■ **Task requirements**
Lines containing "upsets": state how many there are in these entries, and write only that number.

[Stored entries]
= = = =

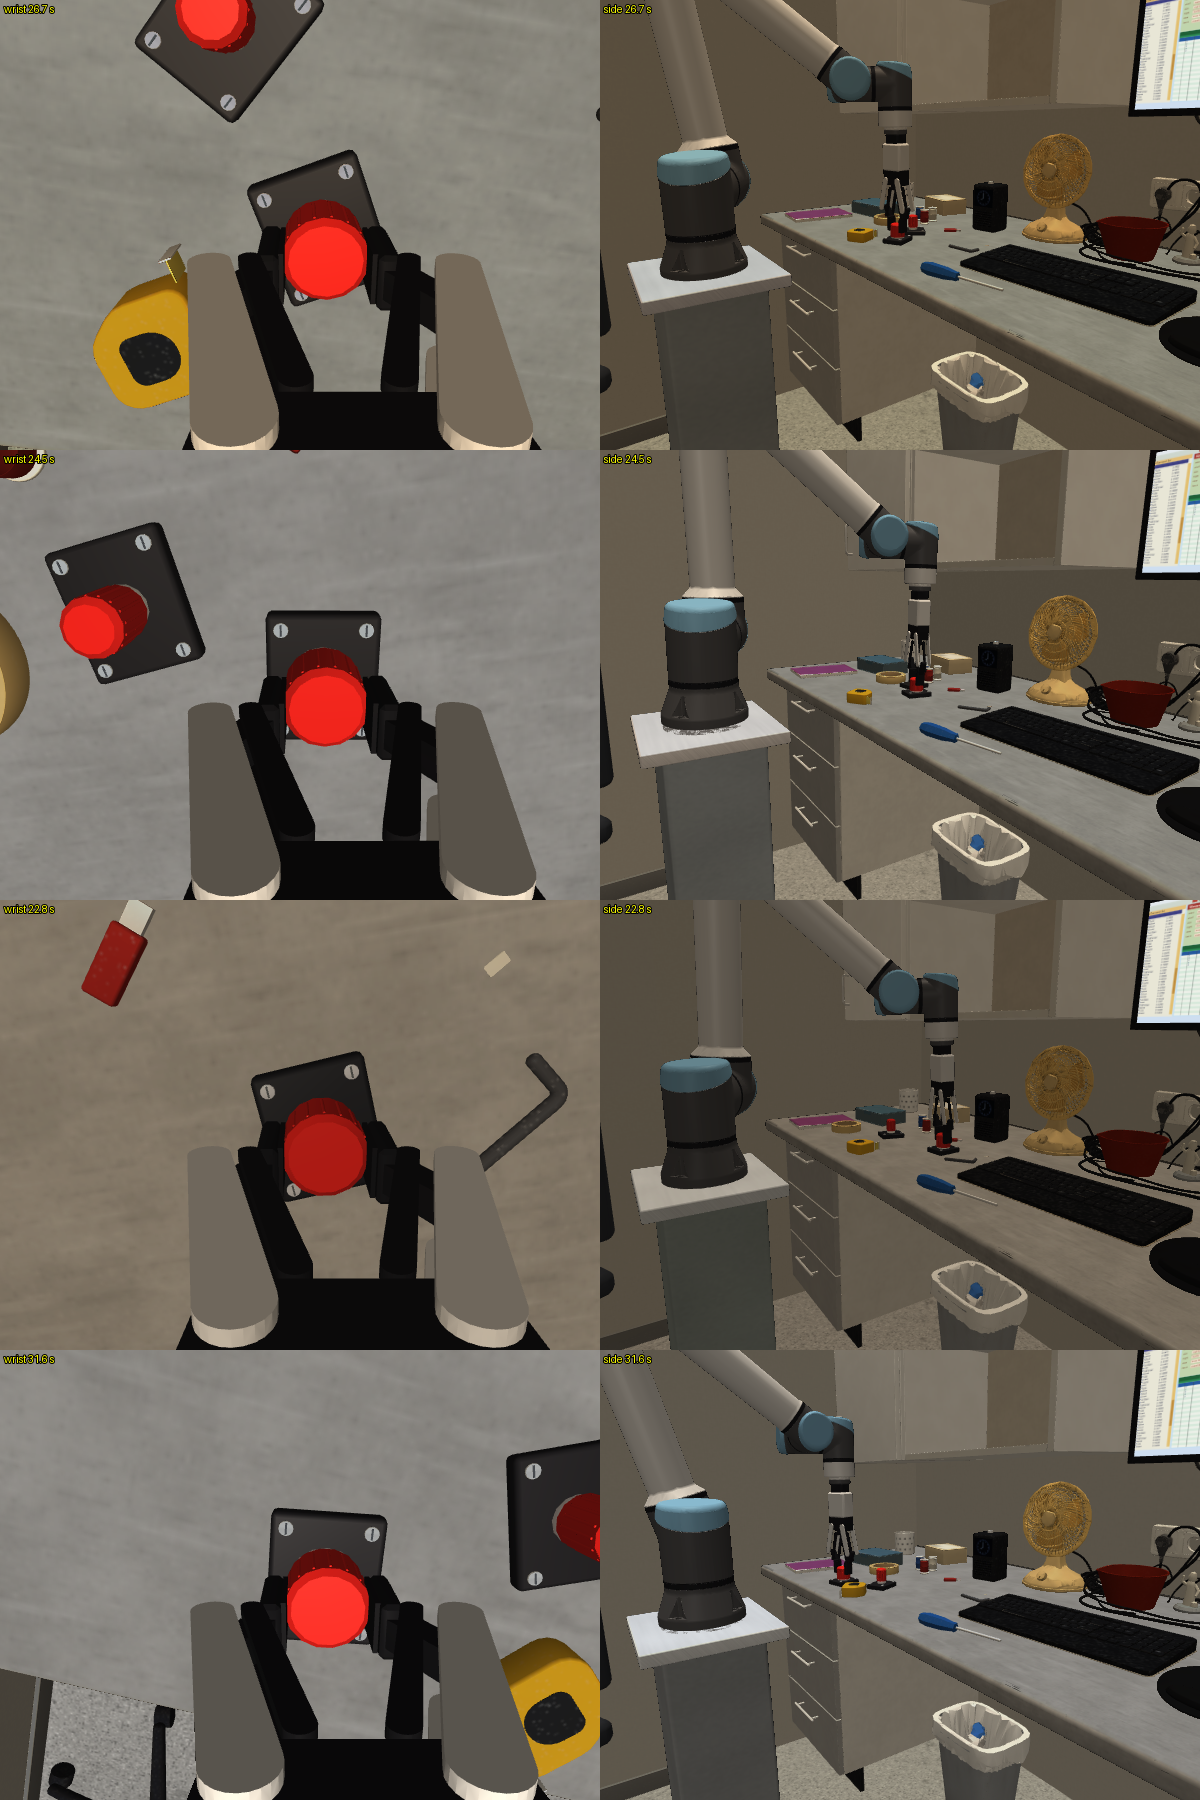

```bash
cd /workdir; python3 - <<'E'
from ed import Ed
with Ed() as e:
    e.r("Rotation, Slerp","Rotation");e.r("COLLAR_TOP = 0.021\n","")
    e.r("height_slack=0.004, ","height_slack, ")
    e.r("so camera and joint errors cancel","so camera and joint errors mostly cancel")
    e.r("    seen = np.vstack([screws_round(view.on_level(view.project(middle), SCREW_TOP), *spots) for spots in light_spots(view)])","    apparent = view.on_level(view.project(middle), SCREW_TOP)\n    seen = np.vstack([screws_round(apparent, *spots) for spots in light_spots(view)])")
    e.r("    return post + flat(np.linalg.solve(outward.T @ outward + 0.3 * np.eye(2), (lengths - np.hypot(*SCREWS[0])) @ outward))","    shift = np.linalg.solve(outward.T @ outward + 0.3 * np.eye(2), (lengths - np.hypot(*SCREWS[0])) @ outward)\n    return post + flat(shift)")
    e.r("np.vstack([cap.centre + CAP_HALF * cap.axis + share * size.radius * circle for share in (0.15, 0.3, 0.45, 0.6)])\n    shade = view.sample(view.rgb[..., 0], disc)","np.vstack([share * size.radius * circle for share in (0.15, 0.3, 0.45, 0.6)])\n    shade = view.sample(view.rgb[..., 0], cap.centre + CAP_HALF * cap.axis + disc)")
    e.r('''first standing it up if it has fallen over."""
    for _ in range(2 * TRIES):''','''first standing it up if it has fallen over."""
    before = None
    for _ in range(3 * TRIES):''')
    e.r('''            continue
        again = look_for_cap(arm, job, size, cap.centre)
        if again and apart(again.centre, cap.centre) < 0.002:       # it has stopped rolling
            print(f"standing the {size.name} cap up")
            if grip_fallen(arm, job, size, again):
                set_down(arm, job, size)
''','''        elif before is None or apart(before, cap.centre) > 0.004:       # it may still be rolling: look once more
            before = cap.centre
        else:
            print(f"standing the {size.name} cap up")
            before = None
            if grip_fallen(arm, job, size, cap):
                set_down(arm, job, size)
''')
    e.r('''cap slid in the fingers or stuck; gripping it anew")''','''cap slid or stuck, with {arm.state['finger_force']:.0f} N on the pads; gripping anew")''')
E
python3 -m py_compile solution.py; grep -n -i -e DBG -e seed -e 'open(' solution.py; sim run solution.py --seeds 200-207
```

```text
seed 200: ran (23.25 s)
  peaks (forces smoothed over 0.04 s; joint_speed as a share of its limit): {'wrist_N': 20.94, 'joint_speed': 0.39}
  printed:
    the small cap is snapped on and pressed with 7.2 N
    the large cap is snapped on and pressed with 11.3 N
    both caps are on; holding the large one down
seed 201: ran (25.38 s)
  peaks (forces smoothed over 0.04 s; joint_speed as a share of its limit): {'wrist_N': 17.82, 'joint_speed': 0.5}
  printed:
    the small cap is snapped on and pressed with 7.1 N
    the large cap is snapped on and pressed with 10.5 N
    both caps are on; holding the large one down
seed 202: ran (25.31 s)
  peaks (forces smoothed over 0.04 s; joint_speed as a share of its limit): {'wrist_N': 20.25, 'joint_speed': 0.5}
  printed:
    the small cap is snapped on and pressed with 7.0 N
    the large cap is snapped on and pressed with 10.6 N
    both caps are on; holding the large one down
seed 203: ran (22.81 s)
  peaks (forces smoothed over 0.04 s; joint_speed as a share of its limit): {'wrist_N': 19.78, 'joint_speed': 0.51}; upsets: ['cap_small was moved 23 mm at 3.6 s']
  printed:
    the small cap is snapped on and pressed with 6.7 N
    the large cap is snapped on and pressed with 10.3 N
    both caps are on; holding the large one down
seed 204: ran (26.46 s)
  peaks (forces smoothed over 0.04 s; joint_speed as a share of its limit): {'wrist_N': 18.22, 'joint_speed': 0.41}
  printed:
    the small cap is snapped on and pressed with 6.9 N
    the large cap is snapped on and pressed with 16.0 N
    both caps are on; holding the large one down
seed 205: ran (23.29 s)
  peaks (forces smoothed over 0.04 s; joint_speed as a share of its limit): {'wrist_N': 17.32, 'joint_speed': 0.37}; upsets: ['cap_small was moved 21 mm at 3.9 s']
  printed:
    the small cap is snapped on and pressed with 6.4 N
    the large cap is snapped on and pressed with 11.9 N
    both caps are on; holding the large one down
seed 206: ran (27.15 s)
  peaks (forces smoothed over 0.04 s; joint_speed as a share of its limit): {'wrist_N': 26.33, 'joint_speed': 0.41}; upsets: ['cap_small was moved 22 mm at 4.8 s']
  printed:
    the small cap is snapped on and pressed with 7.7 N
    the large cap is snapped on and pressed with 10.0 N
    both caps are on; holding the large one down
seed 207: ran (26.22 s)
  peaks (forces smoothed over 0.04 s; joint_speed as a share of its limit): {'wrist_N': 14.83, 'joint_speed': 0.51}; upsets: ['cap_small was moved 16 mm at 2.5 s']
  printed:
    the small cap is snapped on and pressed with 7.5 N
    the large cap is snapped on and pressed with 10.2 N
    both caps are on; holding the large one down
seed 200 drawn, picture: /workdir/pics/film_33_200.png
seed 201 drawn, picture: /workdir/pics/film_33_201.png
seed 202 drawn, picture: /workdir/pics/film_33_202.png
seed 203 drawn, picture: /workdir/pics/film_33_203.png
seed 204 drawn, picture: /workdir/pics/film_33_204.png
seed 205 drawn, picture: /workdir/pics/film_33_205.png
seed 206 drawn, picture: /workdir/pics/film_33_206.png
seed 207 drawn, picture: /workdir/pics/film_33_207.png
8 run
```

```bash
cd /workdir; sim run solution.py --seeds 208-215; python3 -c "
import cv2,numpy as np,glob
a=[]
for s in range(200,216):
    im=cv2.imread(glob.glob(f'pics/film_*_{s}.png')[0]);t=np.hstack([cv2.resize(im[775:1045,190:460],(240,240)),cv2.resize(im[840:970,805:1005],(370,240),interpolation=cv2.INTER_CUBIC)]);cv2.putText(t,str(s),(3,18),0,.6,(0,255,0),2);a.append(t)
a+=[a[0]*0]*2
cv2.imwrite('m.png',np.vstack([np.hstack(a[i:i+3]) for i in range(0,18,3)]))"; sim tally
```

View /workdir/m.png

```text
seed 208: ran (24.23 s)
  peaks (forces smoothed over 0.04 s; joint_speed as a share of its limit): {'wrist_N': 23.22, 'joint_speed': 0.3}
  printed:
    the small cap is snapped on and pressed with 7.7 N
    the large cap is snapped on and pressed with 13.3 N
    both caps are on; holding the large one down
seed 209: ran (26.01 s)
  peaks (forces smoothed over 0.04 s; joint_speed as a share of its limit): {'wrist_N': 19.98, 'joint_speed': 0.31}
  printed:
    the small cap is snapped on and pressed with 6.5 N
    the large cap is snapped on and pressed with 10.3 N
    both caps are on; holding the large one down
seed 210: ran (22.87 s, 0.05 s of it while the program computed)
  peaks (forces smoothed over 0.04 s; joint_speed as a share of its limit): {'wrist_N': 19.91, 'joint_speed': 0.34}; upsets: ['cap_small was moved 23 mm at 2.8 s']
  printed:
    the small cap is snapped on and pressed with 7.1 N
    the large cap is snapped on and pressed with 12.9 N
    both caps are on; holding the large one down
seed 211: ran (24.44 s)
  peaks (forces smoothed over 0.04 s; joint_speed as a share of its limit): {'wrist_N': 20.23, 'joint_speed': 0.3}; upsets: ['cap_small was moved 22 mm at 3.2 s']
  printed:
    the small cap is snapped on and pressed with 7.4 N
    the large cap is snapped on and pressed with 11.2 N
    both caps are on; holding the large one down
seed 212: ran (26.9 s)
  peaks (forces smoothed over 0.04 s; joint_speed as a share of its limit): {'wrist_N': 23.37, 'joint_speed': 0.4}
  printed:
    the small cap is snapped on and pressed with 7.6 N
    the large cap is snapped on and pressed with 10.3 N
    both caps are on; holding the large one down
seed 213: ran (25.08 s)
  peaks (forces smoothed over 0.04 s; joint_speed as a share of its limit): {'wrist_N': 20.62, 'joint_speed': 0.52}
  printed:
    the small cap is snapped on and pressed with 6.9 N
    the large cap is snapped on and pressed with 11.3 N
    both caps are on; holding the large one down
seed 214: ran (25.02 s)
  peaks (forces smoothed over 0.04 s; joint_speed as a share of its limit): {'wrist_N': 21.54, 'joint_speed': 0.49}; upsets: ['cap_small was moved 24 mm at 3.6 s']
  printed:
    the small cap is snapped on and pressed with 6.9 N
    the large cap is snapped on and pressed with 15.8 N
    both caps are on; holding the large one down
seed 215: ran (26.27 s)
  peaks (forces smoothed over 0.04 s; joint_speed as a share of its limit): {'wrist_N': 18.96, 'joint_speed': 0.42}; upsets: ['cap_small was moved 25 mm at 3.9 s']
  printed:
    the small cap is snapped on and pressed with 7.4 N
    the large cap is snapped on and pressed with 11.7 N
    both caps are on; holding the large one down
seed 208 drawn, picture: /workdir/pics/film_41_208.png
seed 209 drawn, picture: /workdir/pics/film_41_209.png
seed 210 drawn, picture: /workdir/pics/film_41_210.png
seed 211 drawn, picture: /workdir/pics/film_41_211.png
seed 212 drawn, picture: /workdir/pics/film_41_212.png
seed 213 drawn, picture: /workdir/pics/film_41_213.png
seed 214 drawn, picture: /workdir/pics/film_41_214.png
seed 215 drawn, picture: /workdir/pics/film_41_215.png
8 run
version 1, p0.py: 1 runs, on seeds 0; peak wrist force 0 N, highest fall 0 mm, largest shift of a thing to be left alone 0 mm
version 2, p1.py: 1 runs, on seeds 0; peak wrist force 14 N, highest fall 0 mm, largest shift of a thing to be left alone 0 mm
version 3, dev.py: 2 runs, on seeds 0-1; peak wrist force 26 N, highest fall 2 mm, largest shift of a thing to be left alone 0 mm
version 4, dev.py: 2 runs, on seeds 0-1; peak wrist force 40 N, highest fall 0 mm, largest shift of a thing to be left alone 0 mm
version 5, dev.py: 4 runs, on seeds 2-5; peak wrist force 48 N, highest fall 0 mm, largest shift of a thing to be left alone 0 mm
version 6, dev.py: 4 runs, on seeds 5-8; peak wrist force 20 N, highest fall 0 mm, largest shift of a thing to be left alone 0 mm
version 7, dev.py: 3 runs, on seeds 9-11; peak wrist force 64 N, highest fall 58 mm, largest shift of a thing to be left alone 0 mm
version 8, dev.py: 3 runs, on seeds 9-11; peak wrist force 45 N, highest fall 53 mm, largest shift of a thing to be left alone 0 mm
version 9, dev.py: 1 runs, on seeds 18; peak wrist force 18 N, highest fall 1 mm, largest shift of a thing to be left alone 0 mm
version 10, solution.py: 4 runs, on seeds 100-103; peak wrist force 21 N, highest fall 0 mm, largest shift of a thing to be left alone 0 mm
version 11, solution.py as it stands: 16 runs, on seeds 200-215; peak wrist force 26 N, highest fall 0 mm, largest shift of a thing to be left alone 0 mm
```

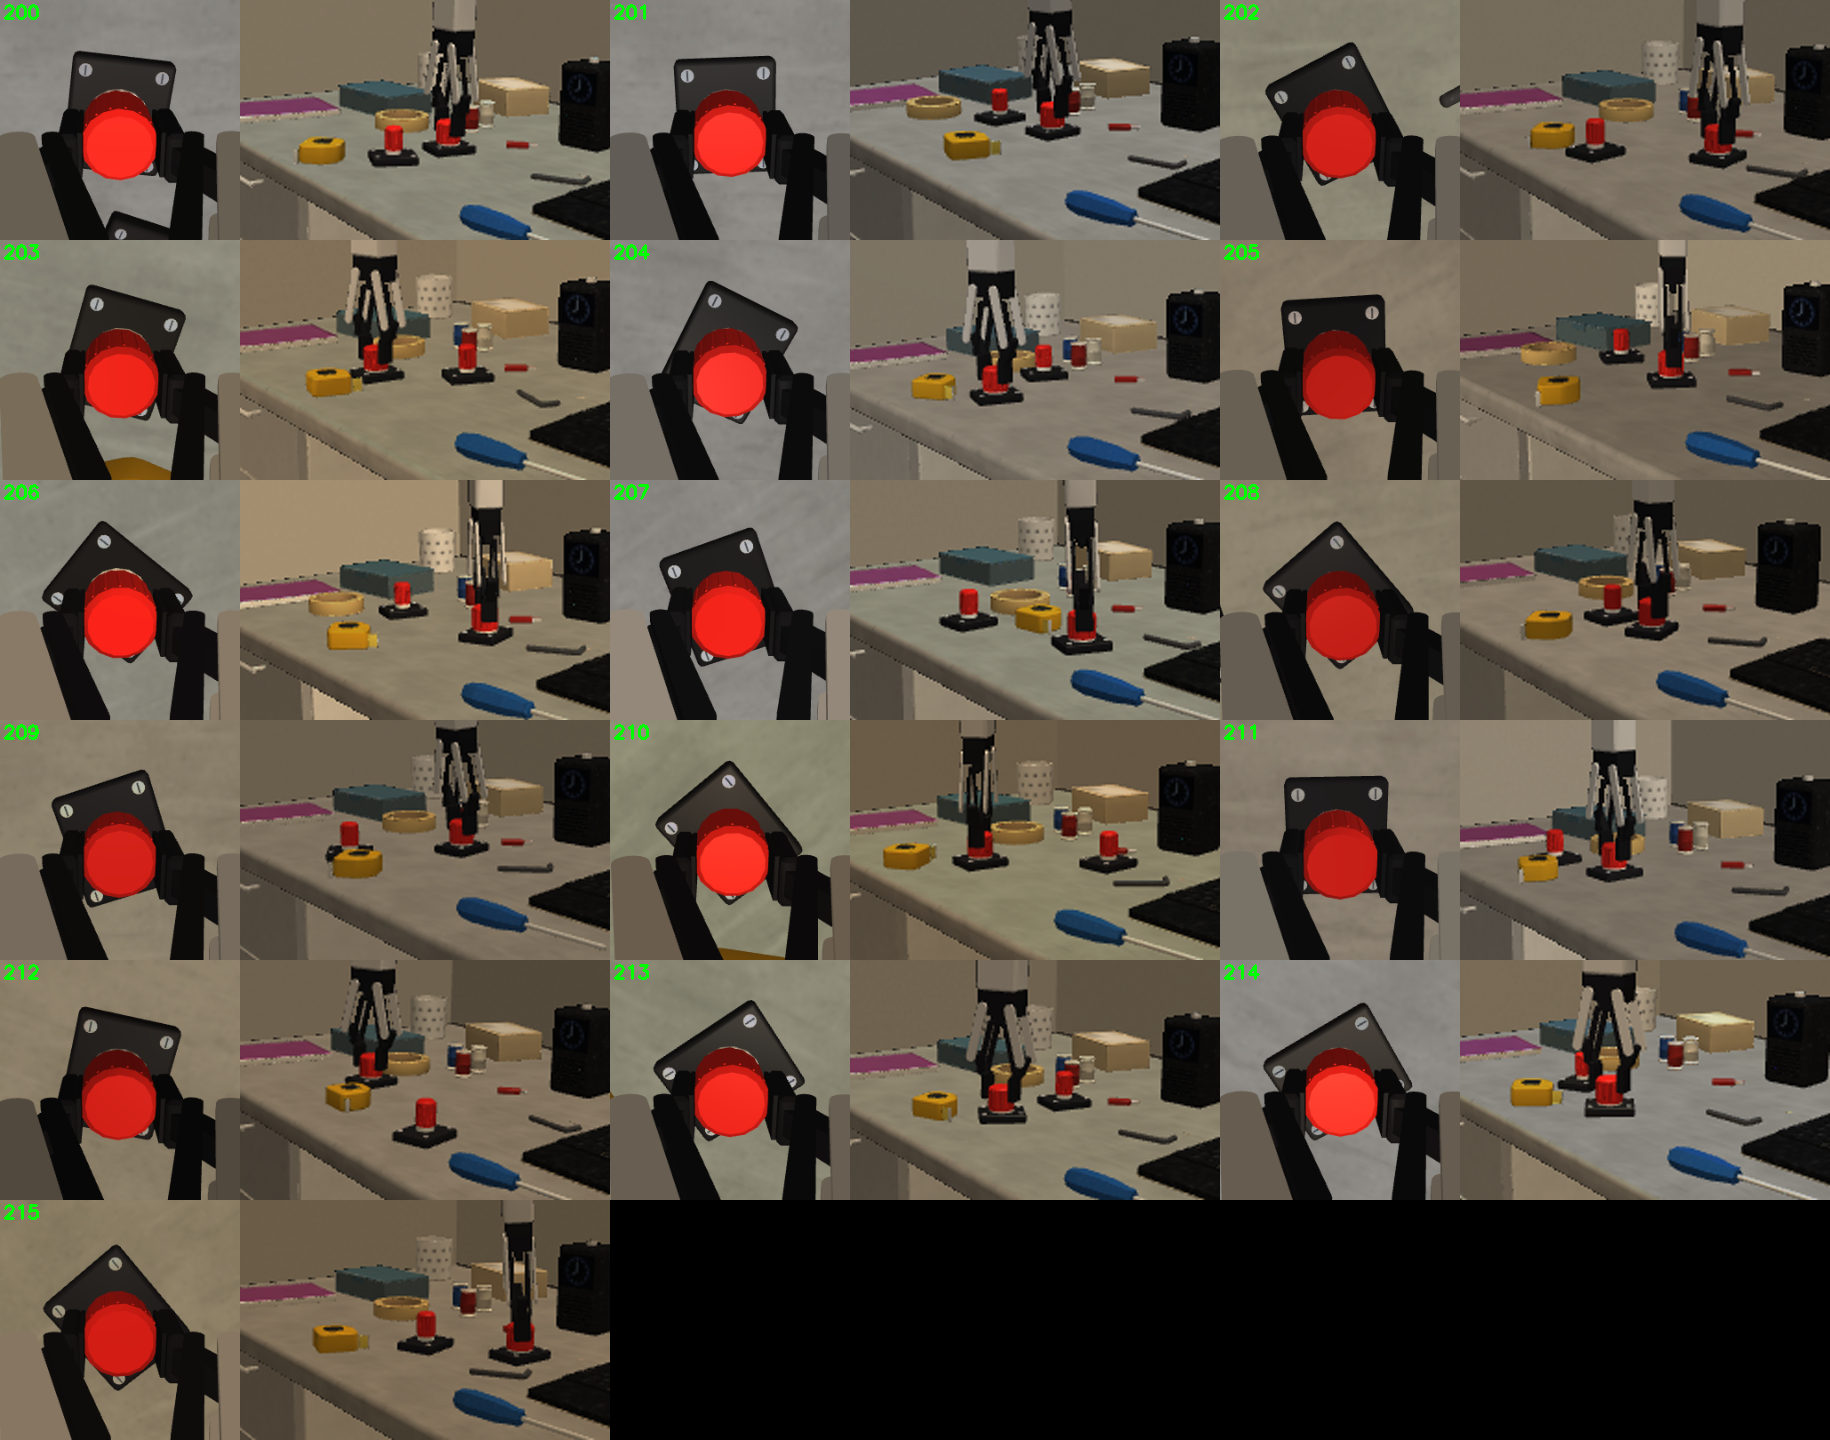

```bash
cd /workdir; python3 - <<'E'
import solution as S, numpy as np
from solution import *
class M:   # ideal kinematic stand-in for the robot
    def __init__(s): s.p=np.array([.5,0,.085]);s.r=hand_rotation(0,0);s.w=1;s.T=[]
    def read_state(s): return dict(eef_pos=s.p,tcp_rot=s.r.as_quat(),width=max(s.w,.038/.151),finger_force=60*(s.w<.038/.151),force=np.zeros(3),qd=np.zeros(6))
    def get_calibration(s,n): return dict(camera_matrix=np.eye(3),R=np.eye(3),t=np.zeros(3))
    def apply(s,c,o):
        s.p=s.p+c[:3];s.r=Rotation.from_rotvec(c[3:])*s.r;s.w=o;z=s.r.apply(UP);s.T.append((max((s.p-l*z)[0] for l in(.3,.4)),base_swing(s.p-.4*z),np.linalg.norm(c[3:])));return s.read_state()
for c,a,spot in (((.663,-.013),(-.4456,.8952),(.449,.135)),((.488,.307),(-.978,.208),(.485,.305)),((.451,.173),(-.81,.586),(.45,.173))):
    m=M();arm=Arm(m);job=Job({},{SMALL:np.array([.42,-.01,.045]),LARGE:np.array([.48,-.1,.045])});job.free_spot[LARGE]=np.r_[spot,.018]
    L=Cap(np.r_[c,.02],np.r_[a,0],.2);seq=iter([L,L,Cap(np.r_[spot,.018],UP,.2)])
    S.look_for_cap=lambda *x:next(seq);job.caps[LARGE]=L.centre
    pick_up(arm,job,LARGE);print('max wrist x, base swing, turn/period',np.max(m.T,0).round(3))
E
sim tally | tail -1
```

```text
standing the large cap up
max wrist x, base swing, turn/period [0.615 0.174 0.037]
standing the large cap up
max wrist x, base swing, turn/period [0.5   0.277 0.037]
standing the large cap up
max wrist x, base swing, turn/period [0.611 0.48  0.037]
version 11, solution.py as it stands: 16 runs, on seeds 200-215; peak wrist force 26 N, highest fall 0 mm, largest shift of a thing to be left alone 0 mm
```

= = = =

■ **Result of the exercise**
8